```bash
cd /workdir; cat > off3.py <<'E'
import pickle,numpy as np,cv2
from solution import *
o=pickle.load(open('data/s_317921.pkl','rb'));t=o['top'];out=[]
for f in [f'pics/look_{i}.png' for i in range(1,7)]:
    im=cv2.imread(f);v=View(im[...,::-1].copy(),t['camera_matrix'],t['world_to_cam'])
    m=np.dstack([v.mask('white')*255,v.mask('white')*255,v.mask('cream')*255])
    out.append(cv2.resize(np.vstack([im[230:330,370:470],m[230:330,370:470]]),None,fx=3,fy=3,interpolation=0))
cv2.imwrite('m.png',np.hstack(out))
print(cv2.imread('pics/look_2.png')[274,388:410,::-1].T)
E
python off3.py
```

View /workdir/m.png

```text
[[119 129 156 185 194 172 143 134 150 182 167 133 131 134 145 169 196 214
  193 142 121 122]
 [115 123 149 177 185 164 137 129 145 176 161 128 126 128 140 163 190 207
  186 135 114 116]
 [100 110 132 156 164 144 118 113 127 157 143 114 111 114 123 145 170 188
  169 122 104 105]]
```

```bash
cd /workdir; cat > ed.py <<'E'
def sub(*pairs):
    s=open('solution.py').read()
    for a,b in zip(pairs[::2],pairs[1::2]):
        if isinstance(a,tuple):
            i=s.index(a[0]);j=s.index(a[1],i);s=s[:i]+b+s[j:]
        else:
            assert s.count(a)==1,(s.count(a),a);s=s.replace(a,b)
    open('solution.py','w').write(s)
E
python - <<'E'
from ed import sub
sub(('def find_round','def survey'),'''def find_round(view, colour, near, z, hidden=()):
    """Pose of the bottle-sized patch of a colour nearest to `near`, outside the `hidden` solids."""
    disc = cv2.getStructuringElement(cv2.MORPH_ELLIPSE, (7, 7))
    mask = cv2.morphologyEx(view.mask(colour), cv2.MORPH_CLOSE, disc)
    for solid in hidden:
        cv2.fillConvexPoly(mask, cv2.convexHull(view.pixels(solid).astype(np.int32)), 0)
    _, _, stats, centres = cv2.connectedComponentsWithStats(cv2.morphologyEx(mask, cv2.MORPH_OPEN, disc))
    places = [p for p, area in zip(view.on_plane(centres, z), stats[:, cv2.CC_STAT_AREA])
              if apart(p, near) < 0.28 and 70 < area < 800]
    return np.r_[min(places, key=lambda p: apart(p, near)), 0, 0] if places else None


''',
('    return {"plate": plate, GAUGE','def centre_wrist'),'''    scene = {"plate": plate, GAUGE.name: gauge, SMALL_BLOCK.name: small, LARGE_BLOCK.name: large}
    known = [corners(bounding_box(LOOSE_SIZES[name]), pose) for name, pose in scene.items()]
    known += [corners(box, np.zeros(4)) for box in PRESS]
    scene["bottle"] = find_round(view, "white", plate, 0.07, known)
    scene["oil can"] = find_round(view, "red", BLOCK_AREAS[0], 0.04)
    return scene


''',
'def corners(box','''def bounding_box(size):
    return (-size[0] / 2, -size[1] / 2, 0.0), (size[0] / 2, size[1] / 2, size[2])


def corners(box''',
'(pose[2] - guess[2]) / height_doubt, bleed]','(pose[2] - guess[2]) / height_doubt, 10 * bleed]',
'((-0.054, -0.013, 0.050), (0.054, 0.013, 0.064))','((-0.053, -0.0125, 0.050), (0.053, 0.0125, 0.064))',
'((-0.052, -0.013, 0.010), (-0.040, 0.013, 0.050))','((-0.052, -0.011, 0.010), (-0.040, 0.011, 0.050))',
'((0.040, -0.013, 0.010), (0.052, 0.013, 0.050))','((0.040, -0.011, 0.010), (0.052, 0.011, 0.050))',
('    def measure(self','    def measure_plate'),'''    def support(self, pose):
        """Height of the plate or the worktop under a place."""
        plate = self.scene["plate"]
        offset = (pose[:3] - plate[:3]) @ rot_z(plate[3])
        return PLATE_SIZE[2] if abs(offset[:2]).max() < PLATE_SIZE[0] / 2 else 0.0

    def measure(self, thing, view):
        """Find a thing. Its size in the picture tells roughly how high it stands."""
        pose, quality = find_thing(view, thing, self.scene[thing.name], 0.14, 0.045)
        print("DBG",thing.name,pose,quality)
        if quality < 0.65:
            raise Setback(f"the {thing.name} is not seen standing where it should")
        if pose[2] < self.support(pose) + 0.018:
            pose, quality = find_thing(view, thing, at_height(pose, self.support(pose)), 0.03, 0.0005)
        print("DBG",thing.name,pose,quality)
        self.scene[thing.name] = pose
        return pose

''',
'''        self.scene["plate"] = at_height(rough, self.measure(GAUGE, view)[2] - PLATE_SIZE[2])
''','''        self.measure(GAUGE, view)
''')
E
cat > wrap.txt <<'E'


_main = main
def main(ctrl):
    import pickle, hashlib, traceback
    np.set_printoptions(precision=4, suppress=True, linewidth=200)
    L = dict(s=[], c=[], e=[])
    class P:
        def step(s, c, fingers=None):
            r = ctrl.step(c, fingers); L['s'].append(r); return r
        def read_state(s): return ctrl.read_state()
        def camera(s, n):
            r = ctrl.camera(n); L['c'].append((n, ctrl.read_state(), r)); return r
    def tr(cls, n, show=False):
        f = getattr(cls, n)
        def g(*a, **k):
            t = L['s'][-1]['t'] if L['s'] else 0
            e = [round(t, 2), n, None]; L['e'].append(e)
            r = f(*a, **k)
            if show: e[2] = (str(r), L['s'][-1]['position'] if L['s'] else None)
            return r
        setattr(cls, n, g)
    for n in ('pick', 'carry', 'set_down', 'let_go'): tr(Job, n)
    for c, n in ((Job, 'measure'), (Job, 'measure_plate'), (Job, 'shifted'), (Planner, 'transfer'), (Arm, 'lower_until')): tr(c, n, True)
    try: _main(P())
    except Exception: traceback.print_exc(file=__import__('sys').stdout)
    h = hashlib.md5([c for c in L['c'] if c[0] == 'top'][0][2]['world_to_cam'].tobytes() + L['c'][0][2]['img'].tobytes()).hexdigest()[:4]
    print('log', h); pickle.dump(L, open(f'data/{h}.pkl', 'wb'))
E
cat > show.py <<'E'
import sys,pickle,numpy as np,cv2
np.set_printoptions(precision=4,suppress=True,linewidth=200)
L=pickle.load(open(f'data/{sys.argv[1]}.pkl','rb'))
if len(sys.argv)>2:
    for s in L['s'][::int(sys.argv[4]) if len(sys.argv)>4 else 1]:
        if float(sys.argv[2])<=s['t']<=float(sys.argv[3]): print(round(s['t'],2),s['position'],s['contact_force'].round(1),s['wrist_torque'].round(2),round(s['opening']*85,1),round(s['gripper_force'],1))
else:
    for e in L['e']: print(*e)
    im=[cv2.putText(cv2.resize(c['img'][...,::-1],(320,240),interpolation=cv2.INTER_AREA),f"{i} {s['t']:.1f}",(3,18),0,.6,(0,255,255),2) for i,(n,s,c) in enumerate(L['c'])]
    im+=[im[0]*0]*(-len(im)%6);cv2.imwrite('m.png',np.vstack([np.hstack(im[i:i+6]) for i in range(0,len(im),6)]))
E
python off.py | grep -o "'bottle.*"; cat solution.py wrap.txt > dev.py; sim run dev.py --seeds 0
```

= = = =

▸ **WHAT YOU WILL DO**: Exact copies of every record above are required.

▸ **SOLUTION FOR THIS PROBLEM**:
```bash
cd /workdir; cat > off3.py <<'E'
import pickle,numpy as np,cv2
from solution import *
o=pickle.load(open('data/s_317921.pkl','rb'));t=o['top'];out=[]
for f in [f'pics/look_{i}.png' for i in range(1,7)]:
    im=cv2.imread(f);v=View(im[...,::-1].copy(),t['camera_matrix'],t['world_to_cam'])
    m=np.dstack([v.mask('white')*255,v.mask('white')*255,v.mask('cream')*255])
    out.append(cv2.resize(np.vstack([im[230:330,370:470],m[230:330,370:470]]),None,fx=3,fy=3,interpolation=0))
cv2.imwrite('m.png',np.hstack(out))
print(cv2.imread('pics/look_2.png')[274,388:410,::-1].T)
E
python off3.py
```

View /workdir/m.png

```text
[[119 129 156 185 194 172 143 134 150 182 167 133 131 134 145 169 196 214
  193 142 121 122]
 [115 123 149 177 185 164 137 129 145 176 161 128 126 128 140 163 190 207
  186 135 114 116]
 [100 110 132 156 164 144 118 113 127 157 143 114 111 114 123 145 170 188
  169 122 104 105]]
```

```bash
cd /workdir; cat > ed.py <<'E'
def sub(*pairs):
    s=open('solution.py').read()
    for a,b in zip(pairs[::2],pairs[1::2]):
        if isinstance(a,tuple):
            i=s.index(a[0]);j=s.index(a[1],i);s=s[:i]+b+s[j:]
        else:
            assert s.count(a)==1,(s.count(a),a);s=s.replace(a,b)
    open('solution.py','w').write(s)
E
python - <<'E'
from ed import sub
sub(('def find_round','def survey'),'''def find_round(view, colour, near, z, hidden=()):
    """Pose of the bottle-sized patch of a colour nearest to `near`, outside the `hidden` solids."""
    disc = cv2.getStructuringElement(cv2.MORPH_ELLIPSE, (7, 7))
    mask = cv2.morphologyEx(view.mask(colour), cv2.MORPH_CLOSE, disc)
    for solid in hidden:
        cv2.fillConvexPoly(mask, cv2.convexHull(view.pixels(solid).astype(np.int32)), 0)
    _, _, stats, centres = cv2.connectedComponentsWithStats(cv2.morphologyEx(mask, cv2.MORPH_OPEN, disc))
    places = [p for p, area in zip(view.on_plane(centres, z), stats[:, cv2.CC_STAT_AREA])
              if apart(p, near) < 0.28 and 70 < area < 800]
    return np.r_[min(places, key=lambda p: apart(p, near)), 0, 0] if places else None


''',
('    return {"plate": plate, GAUGE','def centre_wrist'),'''    scene = {"plate": plate, GAUGE.name: gauge, SMALL_BLOCK.name: small, LARGE_BLOCK.name: large}
    known = [corners(bounding_box(LOOSE_SIZES[name]), pose) for name, pose in scene.items()]
    known += [corners(box, np.zeros(4)) for box in PRESS]
    scene["bottle"] = find_round(view, "white", plate, 0.07, known)
    scene["oil can"] = find_round(view, "red", BLOCK_AREAS[0], 0.04)
    return scene


''',
'def corners(box','''def bounding_box(size):
    return (-size[0] / 2, -size[1] / 2, 0.0), (size[0] / 2, size[1] / 2, size[2])


def corners(box''',
'(pose[2] - guess[2]) / height_doubt, bleed]','(pose[2] - guess[2]) / height_doubt, 10 * bleed]',
'((-0.054, -0.013, 0.050), (0.054, 0.013, 0.064))','((-0.053, -0.0125, 0.050), (0.053, 0.0125, 0.064))',
'((-0.052, -0.013, 0.010), (-0.040, 0.013, 0.050))','((-0.052, -0.011, 0.010), (-0.040, 0.011, 0.050))',
'((0.040, -0.013, 0.010), (0.052, 0.013, 0.050))','((0.040, -0.011, 0.010), (0.052, 0.011, 0.050))',
('    def measure(self','    def measure_plate'),'''    def support(self, pose):
        """Height of the plate or the worktop under a place."""
        plate = self.scene["plate"]
        offset = (pose[:3] - plate[:3]) @ rot_z(plate[3])
        return PLATE_SIZE[2] if abs(offset[:2]).max() < PLATE_SIZE[0] / 2 else 0.0

    def measure(self, thing, view):
        """Find a thing. Its size in the picture tells roughly how high it stands."""
        pose, quality = find_thing(view, thing, self.scene[thing.name], 0.14, 0.045)
        print("DBG",thing.name,pose,quality)
        if quality < 0.65:
            raise Setback(f"the {thing.name} is not seen standing where it should")
        if pose[2] < self.support(pose) + 0.018:
            pose, quality = find_thing(view, thing, at_height(pose, self.support(pose)), 0.03, 0.0005)
        print("DBG",thing.name,pose,quality)
        self.scene[thing.name] = pose
        return pose

''',
'''        self.scene["plate"] = at_height(rough, self.measure(GAUGE, view)[2] - PLATE_SIZE[2])
''','''        self.measure(GAUGE, view)
''')
E
cat > wrap.txt <<'E'


_main = main
def main(ctrl):
    import pickle, hashlib, traceback
    np.set_printoptions(precision=4, suppress=True, linewidth=200)
    L = dict(s=[], c=[], e=[])
    class P:
        def step(s, c, fingers=None):
            r = ctrl.step(c, fingers); L['s'].append(r); return r
        def read_state(s): return ctrl.read_state()
        def camera(s, n):
            r = ctrl.camera(n); L['c'].append((n, ctrl.read_state(), r)); return r
    def tr(cls, n, show=False):
        f = getattr(cls, n)
        def g(*a, **k):
            t = L['s'][-1]['t'] if L['s'] else 0
            e = [round(t, 2), n, None]; L['e'].append(e)
            r = f(*a, **k)
            if show: e[2] = (str(r), L['s'][-1]['position'] if L['s'] else None)
            return r
        setattr(cls, n, g)
    for n in ('pick', 'carry', 'set_down', 'let_go'): tr(Job, n)
    for c, n in ((Job, 'measure'), (Job, 'measure_plate'), (Job, 'shifted'), (Planner, 'transfer'), (Arm, 'lower_until')): tr(c, n, True)
    try: _main(P())
    except Exception: traceback.print_exc(file=__import__('sys').stdout)
    h = hashlib.md5([c for c in L['c'] if c[0] == 'top'][0][2]['world_to_cam'].tobytes() + L['c'][0][2]['img'].tobytes()).hexdigest()[:4]
    print('log', h); pickle.dump(L, open(f'data/{h}.pkl', 'wb'))
E
cat > show.py <<'E'
import sys,pickle,numpy as np,cv2
np.set_printoptions(precision=4,suppress=True,linewidth=200)
L=pickle.load(open(f'data/{sys.argv[1]}.pkl','rb'))
if len(sys.argv)>2:
    for s in L['s'][::int(sys.argv[4]) if len(sys.argv)>4 else 1]:
        if float(sys.argv[2])<=s['t']<=float(sys.argv[3]): print(round(s['t'],2),s['position'],s['contact_force'].round(1),s['wrist_torque'].round(2),round(s['opening']*85,1),round(s['gripper_force'],1))
else:
    for e in L['e']: print(*e)
    im=[cv2.putText(cv2.resize(c['img'][...,::-1],(320,240),interpolation=cv2.INTER_AREA),f"{i} {s['t']:.1f}",(3,18),0,.6,(0,255,255),2) for i,(n,s,c) in enumerate(L['c'])]
    im+=[im[0]*0]*(-len(im)%6);cv2.imwrite('m.png',np.vstack([np.hstack(im[i:i+6]) for i in range(0,len(im),6)]))
E
python off.py | grep -o "'bottle.*"; cat solution.py wrap.txt > dev.py; sim run dev.py --seeds 0
```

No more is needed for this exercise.